Audrey Grant Painter - Edinburgh, Scotland

In 2002-2003 you took a figure painting course at Leith School of Art.  Can you explain how this has affected your current work?

I have always been fascinated by the human form and its study I feel is a very important grounding of any artistic training. I joined the course after a period of absence from creating work so it was a good course to reconnect to what was important to me and cemented my interest in the figure.

Dance Figures

 

Can you discuss your involvement in the Edinburgh International Festival?

I have worked for the Edinburgh International Festival for many years in various capacities but in the last 10 years as an artist working on some of their schools education projects.
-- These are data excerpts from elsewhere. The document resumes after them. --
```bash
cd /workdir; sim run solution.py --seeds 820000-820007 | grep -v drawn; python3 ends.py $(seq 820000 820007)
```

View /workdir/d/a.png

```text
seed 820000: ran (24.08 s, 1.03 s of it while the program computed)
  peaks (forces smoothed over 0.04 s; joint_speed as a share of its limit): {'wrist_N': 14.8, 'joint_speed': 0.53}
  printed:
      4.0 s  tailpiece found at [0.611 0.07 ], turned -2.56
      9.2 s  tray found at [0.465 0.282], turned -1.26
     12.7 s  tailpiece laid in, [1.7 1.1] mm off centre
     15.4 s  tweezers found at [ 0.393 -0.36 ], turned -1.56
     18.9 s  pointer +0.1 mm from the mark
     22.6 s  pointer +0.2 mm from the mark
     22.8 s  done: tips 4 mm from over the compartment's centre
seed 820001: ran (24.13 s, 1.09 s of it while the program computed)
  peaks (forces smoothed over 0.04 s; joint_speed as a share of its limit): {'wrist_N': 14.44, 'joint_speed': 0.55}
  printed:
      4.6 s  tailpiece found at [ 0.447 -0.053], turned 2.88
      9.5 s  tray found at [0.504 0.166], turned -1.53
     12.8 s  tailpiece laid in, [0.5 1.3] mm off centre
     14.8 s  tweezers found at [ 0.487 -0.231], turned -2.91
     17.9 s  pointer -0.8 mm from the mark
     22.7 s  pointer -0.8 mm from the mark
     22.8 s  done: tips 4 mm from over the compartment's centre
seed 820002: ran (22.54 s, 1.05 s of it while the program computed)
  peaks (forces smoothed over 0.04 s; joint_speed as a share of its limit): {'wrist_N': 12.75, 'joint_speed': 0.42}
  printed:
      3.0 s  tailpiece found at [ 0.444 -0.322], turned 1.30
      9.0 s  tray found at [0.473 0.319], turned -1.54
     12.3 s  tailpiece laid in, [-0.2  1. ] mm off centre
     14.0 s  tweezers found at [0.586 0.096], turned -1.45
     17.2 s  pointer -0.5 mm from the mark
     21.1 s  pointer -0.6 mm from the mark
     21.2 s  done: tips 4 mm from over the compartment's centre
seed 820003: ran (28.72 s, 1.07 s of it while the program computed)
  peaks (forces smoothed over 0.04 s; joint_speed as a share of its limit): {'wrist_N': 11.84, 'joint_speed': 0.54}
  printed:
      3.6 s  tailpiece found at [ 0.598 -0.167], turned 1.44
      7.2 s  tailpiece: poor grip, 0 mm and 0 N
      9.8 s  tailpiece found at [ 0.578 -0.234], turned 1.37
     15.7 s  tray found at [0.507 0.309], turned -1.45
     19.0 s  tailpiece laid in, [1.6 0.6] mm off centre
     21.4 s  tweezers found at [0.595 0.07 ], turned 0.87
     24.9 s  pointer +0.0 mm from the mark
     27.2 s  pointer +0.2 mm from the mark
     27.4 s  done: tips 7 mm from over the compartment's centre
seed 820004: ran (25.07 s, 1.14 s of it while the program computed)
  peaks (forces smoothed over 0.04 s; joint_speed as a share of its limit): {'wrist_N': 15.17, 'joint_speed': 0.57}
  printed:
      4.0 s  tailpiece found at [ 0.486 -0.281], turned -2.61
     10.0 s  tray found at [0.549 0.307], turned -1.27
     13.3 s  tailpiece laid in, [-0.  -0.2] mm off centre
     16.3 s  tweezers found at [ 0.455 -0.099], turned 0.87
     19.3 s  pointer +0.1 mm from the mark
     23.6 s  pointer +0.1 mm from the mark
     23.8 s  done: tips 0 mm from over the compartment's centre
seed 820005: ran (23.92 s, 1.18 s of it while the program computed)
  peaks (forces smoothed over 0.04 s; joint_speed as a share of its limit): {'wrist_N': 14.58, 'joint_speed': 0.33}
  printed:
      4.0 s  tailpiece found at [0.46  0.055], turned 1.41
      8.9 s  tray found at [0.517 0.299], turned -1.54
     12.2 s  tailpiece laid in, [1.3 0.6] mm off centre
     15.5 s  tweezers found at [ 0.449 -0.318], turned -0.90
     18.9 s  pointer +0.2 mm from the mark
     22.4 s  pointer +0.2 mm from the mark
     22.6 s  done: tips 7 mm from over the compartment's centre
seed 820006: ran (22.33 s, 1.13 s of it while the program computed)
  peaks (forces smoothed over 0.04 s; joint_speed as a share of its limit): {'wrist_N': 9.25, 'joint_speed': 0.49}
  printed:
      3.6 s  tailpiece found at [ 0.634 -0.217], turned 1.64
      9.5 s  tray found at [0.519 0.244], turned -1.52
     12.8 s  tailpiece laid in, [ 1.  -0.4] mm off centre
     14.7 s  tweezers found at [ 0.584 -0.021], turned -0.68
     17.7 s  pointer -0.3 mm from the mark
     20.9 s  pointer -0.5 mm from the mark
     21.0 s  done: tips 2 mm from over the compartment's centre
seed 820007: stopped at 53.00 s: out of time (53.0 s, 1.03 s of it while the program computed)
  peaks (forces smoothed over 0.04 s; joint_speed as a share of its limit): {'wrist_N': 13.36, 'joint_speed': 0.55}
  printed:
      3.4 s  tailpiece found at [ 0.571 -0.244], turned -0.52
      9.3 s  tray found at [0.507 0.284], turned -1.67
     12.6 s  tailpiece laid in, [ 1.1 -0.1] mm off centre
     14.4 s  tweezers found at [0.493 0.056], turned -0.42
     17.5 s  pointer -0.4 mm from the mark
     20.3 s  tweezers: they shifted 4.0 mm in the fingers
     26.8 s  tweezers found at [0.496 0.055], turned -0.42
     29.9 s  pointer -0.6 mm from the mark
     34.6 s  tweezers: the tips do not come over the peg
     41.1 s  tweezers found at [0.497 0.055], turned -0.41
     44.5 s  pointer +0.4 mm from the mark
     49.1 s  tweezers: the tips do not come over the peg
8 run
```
Although this year I received a creative commission to work alongside writer Mary Paulson-Ellis, which will culminate in a small exhibition during the August Festival called -The Evolution of a Creative Idea.

You have had your first solo exhibition at UNIONgallery in Edinburgh elaborate on the amount of time and work this has taken you for this solo exhibition?

“This exhibition was a ‘sell out’, marking Audrey Grant an artist to watch for.” Deborah Blakeley

Showing at the Union Gallery is a great experience, there are just two of them (Rob and Alison) but they manage a pretty ambitious monthly programme of exhibitions. They are incredibly supportive and considerate towards their artists creating very positive working relationships. The new work came as a result of what came before and has been germinating since my last show there in 2011. Well over a year but also a lifetime of one’s experiences.

You have recently won the Anne Redpath award.  Please explain about this award and your painting Man III?

 

Man III

 

The Anne Redpath Award is for painting and is awarded by Visual Arts Scotland at their annual exhibition. All paintings in the exhibition are eligible. I was delighted to receive such a prestigious award for Man III which is a small painting of the head and torso of a man.

You have also won the Tom McGrath Trusts Maverick Award and David Memorial Award how important have these been to you career?

Yes awards are really important, they often have money attached and they can get you noticed. The Maverick Award was initial recognition and funding for the project I am now doing for the Edinburgh International Festival.  Working with the writer Mary Paulson-Ellis, this is a very different project to painting and involves documenting the evolution of an idea (for a Children’s picture book). The David Gilchrist Award was made for a painting in the annual exhibition of the Royal Glasgow Institute of Fine Arts.

 

Standing Woman and Landscape

 

The backgrounds on your paintings, can you elaborate on them?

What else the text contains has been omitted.